SAYRE — An October riot at a private prison in Sayre that left dozens of inmates injured has yielded a 2,700-page report and could lead to several new felony cases being filed in Beckham County.
Mike Machak, a spokesman for the private North Fork Correctional Facility in Sayre, said 19 inmates involved in the Oct. 11 riot could face “attempted murder” charges, although such a crime doesn't exist in Oklahoma.
The riot, which is still somewhat shrouded in mystery, left 46 prisoners injured.
Sixteen of those were injured badly enough to be taken to local hospitals. Three prisoners were in critical condition, prison officials said shortly after the melee.
Corrections Corporation of America, the company that runs North Fork, is based in Tennessee and has prisons sprinkled across the country.
In a prepared statement to The Oklahoman, Machak said that “violence between security threat groups is a challenge for every prison system,”
All of the prisoners housed at North Fork are from California, which began transferring inmates out of state in 2007 to ease overcrowding.

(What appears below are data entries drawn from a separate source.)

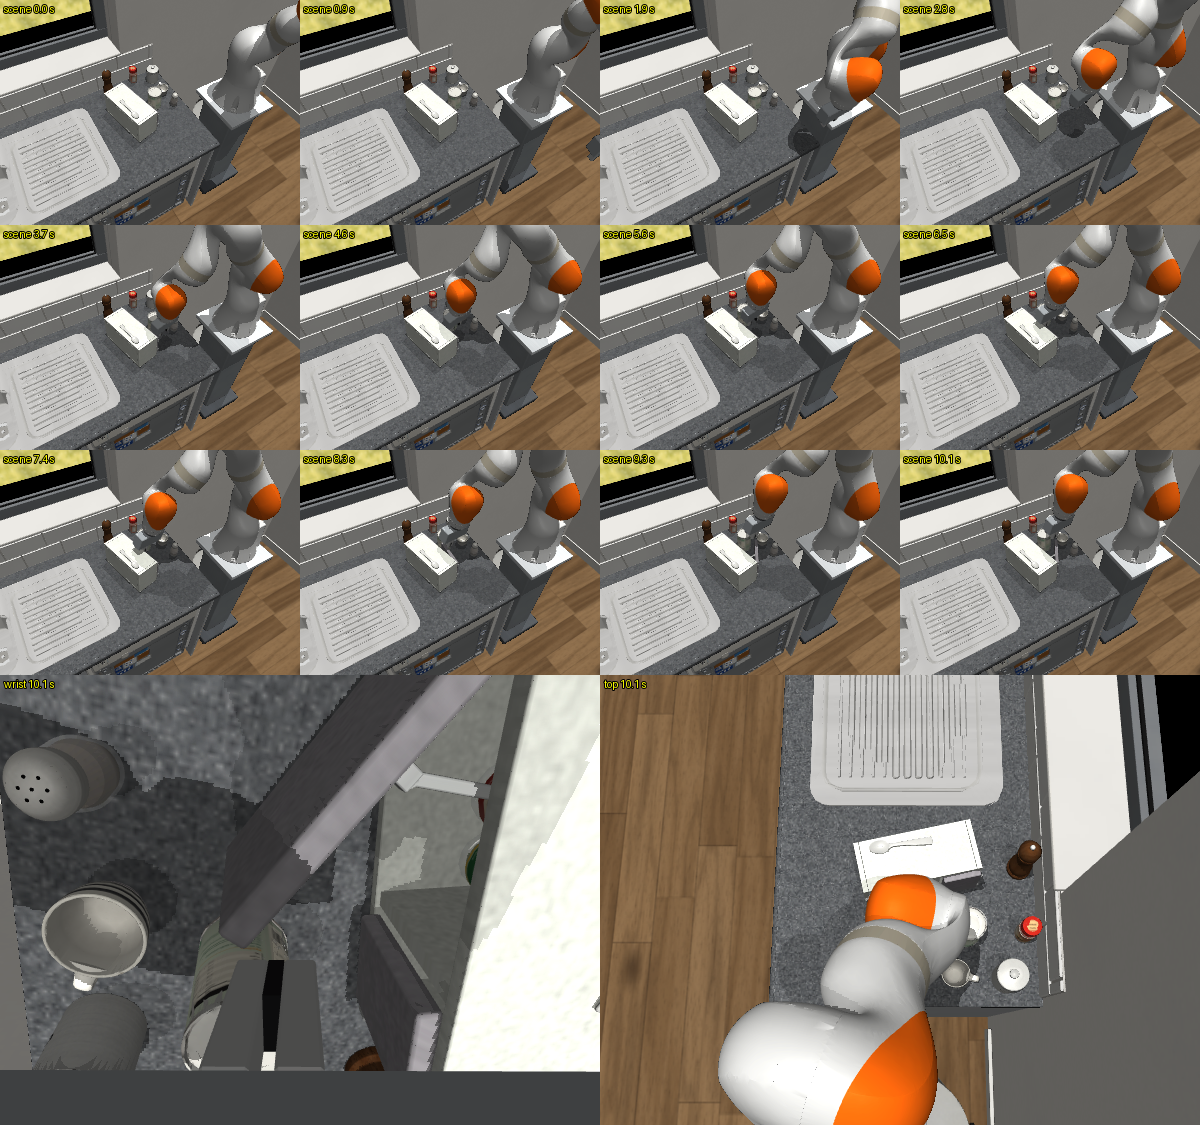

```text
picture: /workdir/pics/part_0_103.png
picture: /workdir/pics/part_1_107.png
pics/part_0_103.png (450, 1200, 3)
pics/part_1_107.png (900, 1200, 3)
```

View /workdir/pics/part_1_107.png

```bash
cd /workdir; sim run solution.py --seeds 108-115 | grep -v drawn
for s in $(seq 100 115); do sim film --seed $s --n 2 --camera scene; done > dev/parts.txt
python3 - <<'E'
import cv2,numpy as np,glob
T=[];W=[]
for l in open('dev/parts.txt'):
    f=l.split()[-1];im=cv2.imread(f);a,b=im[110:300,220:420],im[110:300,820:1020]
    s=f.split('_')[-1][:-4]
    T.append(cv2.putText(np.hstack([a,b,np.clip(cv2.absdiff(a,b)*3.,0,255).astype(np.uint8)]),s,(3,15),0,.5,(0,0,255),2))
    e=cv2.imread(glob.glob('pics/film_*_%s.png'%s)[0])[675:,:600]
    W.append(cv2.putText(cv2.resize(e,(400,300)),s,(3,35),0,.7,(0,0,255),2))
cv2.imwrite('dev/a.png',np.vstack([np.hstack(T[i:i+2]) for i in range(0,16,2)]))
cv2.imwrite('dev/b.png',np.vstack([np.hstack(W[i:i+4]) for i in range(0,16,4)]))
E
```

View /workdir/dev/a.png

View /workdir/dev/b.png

Dennis Smith, district attorney for Beckham County, said he has an experienced prosecutor analyzing the massive report submitted by the prison company but hesitated to confirm that 19 inmates would be charged with serious violent felonies related to the riot.
He said the prosecutor also has spent considerable time viewing video footage of the riot during the course of the lengthy investigation.
“First of all, we don't even have ‘attempted murder' in Oklahoma ... we have similar charges but not ‘attempted murder' like his statement says,” Smith said. “I believe that charges will be filed, but we have to go through each one and make sure they can be prosecuted.”
Smith, who is the district attorney for five counties in western Oklahoma, said his offices are short-staffed and he didn't know when charges would be filed.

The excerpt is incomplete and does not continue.